Finally, it should be noted that the language used in the specification has been principally selected for readability and instructional purposes and may not have been selected to delineate or circumscribe the inventive subject matter. Accordingly, the disclosure of the embodiments is intended to be illustrative, but not limiting.

Claims

1. A computer-implemented method, the method comprising:

accessing a graph comprising a plurality of nodes and a plurality of edges linking the plurality of nodes, the plurality of nodes comprising a first type of nodes representing a first type of entities and a second type of nodes representing a second type of entities;

extracting a set of node features for each of the plurality of nodes;

extracting a set of edge features for each of the plurality of edges;

for an edge that connects a first node of the first type and a second node of the second type, generating (1) a first set of node embeddings for the first node and (2) a second set of node embeddings for the second node based in part on the set of node features and the set of edge features; generating a set of edge embeddings for the edge based in part on the first set of node embeddings, the second set of node embeddings, and the set of edge features; and computing a score based in part on the set of edge embeddings, the score indicating a likelihood of an occurrence of a transaction between the first node and the second node.

2. The computer-implemented method of claim 1, wherein the method further comprises:

responsive to determining that the score is greater than a threshold, determining that the transaction between the first node and the second node is likely to occur; and generating and sending a notification to an entity associated with the first node or the second node.

3. The computer-implemented method of claim 1, wherein the method further comprises:

traversing at least a subset of edges of the graph to compute a score for each edge in the subset; and

visualizing at least a portion of the graph containing the subset of edges based in part on the computed scores.

4. The computer-implemented method of claim 3, wherein the method further comprises:

identifying a subset of nodes that is within a neighborhood of a target node; and

identifying the subset of edges that link the subset of nodes within the neighborhood.

5. The computer-implemented method of claim 4, wherein the first type of nodes represents salespersons, the second type of nodes represents leads, and the transaction between the first node and the second node is a conversion of a lead into a customer.

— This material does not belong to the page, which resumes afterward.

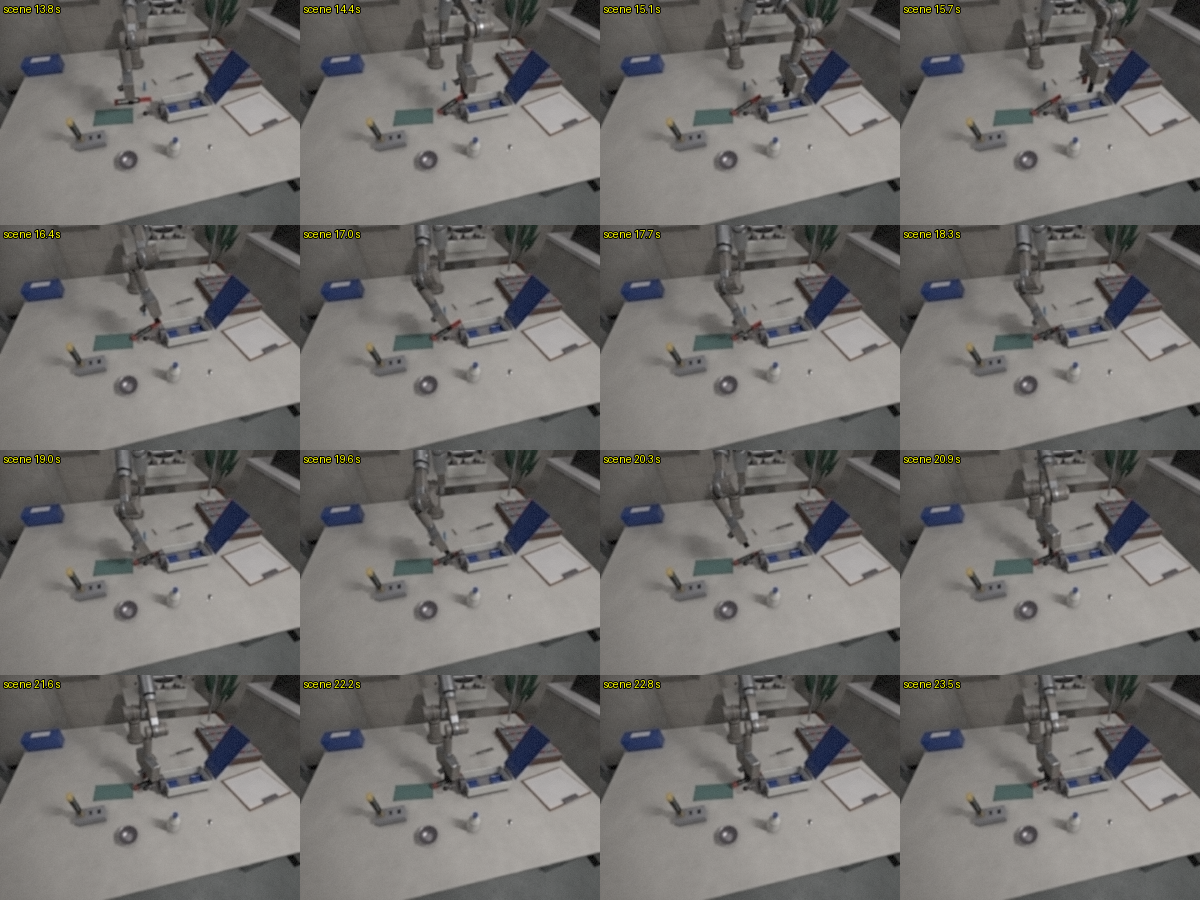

6. The computer-implemented method of claim 4, wherein the subset of edges is within a neighborhood of the first node corresponding to a particular salesperson, and the subset of edges are visualized and presented to client device of the particular salesperson.

7. The computer-implemented method of claim 4, wherein the first type of nodes represents merchants, the second type of nodes represents customers, and the transaction between the first node and the second node is a purchase transaction that a customer corresponding to the second node purchases a good or service from a merchant corresponding to the first node.

8. The computer-implemented method of claim 4, wherein the subset of edges is within a neighborhood of the first node corresponding to a particular merchant, and the subset of edges are visualized and presented to client device of the particular merchant.

9. The computer-implemented method of claim 1, wherein the method further comprising:

accessing a neural network model trained over data associated with the graph, wherein the neural network is trained to: receive the set of node features and the set of edge features to generate the first set of node embeddings for the first node, the second set of node embeddings for the second node, and the edge embeddings for the edge; and computing the score based in part on the set of edge embeddings.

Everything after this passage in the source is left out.